From time to time, I take advantage of educational conference-call opportunities that are made available by some of the leading cancer research and patient-support organizations. This afternoon, I listened to one that featured Dr. Owen O’Connor of Columbia University and Dr. Bruce Cheson of Georgetown University, both of them lymphoma specialists.
I’ve heard Dr. Cheson numerous times in the past (that's him to the left). Dr. O’Connor was a new name to me (see below for his photo).
The program was sponsored by CancerCare.org.
Often, my chief take-away after listening to such programs is to feel reassured that I’m pretty much on top of the subject of recent advances in lymphoma treatments. That, in itself, is encouraging.
Today, though, I actually heard a few things I hadn’t heard before. Or, if I did hear them before, they didn’t register with me.
The first has to do with the vexed question of what sub-type of NHL I actually have. My initial diagnosis was for small B-cell lymphoma, which is usually understood to be an indolent form of the disease (as is the relatively common follicular lymphoma). My second-opinion from a pathologist at Memorial Sloan-Kettering in New York, however, identified a significant number of large cells (more dangerous, but also more susceptible to curative treatment), which set me out on the chemotherapy journey on which I embarked in early 2006. The new diagnosis at the time was “diffuse mixed large and small B-cell.”
As a result, when I attend lymphoma educational conferences where they ask participants with B-cell NHL to break out into workshop groups, some follicular and others large B-cell, I never quite know where to go.
Today I heard Dr. O’Connor speak of the fact that, when it comes to diagnosis, there is often a significant gray area between high-grade (somewhat more aggressive) follicular lymphoma and diffuse large B-cell. He also said there are well-documented examples of “histologic transformation of follicular lymphoma,” which means that a patient’s disease actually changes fro one form to another.
I’m not saying that happened to me, necessarily. It’s just that it highlights how the pathology reports that doctors often present to patients with such certainty are sometimes as much an art as a science. Dr. O’Connor pointed out that, in the case of some patients, if you were to present the same pathology report to ten different pathologists, as many as three or four of them may differ from the others with respect to grading of the disease.
That would put me squarely in the gray area, it would seem. It also means I’m likely always to have difficulty deciding which workshop group to join.
Generally, the news continues to be encouraging. Both doctors emphasized that, in the world of B-cell lymphoma, there are a great many treatments to choose from in the event of relapse. Here’s hoping I’ll never need them, but in case I do someday, it’s good to know there’s a choice.
They also made me feel like the R-CHOP treatment — harsh as it was — was, indeed, the most appropriate choice for me at the time. One of the callers in the question-and-answer session was wondering whether it’s best for a newly-diagnosed follicular lymphoma patient to start off with Rituxan only, rather than more traditional chemo agents. Dr. Cheson was quite clear that, the younger the patient is, the more important it is — all things being equal — to start with the harsher treatment first. Not only are the benefits likely to be longer-lasting with traditional chemo, but older patients are more likely to have difficulty tolerating it. So, it’s better to use it while you can, as a primary rather than a refractory treatment, while you’re relatively young.
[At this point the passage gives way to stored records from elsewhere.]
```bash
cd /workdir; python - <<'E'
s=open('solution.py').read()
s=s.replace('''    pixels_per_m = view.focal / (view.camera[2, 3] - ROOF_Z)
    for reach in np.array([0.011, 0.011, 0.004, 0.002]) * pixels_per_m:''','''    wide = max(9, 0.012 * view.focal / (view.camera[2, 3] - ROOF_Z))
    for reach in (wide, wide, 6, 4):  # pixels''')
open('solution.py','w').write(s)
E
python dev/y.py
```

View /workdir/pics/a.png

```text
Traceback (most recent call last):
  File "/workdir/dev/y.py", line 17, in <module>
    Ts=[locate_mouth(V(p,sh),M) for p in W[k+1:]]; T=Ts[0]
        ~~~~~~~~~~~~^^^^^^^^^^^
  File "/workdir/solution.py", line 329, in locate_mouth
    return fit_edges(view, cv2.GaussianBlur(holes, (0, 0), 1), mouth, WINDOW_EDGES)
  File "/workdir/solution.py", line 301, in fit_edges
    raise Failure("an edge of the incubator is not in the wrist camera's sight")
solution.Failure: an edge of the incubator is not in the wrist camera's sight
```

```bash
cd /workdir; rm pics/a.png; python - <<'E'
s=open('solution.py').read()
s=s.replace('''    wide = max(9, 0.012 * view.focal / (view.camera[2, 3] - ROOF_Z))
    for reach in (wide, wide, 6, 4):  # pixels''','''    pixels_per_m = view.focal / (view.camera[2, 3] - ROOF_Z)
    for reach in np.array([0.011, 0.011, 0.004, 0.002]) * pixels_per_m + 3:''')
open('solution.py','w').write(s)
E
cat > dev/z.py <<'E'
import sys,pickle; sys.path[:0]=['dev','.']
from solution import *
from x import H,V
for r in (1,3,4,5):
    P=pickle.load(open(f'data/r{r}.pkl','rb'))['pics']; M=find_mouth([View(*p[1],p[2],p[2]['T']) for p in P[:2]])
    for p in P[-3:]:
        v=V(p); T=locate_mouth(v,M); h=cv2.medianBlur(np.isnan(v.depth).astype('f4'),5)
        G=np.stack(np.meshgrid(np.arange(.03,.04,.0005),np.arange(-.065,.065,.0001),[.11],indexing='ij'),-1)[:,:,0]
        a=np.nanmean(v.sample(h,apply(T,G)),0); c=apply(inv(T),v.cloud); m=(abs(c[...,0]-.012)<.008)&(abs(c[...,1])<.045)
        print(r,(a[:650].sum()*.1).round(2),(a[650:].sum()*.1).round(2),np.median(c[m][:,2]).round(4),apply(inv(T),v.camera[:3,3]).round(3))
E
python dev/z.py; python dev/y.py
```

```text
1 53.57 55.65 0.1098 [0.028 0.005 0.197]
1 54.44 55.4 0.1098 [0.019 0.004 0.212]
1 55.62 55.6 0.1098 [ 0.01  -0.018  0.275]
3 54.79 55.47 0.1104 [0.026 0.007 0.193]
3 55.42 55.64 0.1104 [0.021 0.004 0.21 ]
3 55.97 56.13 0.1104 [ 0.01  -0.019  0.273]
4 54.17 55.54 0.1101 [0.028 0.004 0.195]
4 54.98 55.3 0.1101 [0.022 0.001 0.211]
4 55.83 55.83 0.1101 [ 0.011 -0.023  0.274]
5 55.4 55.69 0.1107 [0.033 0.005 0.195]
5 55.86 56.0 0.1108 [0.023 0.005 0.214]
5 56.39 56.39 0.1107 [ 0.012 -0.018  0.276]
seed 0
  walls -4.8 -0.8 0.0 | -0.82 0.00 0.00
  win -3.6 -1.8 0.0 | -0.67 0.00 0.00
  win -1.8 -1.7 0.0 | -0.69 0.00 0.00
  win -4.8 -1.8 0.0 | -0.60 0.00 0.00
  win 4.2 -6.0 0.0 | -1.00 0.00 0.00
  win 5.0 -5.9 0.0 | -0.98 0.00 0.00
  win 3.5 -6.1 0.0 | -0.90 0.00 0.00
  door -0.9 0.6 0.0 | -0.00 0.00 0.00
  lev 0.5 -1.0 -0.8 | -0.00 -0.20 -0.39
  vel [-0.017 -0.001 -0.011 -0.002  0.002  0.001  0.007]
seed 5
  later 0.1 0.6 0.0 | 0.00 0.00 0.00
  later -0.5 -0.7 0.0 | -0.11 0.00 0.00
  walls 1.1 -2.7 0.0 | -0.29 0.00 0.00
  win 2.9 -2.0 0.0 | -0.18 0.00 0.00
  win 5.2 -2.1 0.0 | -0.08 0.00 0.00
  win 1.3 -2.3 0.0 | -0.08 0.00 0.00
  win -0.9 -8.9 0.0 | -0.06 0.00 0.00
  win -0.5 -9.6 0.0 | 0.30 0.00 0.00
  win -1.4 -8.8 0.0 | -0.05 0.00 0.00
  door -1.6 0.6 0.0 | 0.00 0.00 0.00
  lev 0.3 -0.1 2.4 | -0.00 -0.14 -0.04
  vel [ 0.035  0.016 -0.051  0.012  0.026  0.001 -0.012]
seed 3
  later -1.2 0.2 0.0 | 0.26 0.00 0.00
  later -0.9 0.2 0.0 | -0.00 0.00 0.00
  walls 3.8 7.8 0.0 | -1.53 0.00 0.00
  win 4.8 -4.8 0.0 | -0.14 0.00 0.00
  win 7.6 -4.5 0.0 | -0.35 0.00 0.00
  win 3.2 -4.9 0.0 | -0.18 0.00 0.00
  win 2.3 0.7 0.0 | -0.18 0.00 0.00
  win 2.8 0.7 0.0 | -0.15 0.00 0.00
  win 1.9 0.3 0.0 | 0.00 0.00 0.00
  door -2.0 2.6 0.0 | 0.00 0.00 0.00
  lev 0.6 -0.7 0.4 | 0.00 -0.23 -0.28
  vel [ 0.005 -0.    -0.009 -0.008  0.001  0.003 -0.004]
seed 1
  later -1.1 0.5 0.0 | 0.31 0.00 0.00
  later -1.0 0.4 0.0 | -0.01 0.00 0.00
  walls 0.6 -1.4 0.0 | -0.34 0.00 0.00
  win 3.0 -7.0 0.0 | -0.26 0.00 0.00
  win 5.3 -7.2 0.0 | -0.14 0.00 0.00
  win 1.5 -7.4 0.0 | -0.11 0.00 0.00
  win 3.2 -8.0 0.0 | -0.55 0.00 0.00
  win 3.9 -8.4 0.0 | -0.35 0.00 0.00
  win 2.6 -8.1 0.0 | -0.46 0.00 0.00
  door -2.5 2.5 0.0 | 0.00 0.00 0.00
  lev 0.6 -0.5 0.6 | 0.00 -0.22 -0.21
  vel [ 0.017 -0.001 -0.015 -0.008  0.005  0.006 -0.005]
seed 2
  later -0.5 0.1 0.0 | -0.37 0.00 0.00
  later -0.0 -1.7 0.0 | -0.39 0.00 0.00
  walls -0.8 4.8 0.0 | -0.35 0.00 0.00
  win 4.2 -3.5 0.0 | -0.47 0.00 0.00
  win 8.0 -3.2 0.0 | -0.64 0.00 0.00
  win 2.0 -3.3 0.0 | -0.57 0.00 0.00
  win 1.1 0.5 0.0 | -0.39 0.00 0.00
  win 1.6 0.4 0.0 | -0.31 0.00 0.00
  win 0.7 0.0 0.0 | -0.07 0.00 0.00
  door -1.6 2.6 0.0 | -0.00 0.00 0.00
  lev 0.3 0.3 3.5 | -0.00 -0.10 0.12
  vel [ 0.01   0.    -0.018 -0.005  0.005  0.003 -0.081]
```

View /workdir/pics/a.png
I’ve often wondered, as well — especially as I speak to other patients whose disease is quiescent and who are pursuing long-term maintenance Rituxan treatments — whether watchful waiting continues to be the best course of action. Dr. Cheson put my mind at ease in that regard, by repeating news of some research studies I’ve already heard about. Specifically, these studies have found that, while maintenance Rituxan treatments may cause longer remissions, when everything is said and done, the overall survival rates of those who have had these monthly IV drips is no better than those who have not.
Anyway, it was a productive and reassuring hour to spend — even considering the ambiguity that goes along with living in the gray area. Thanks to the good folks at CancerCare for putting on such a useful program!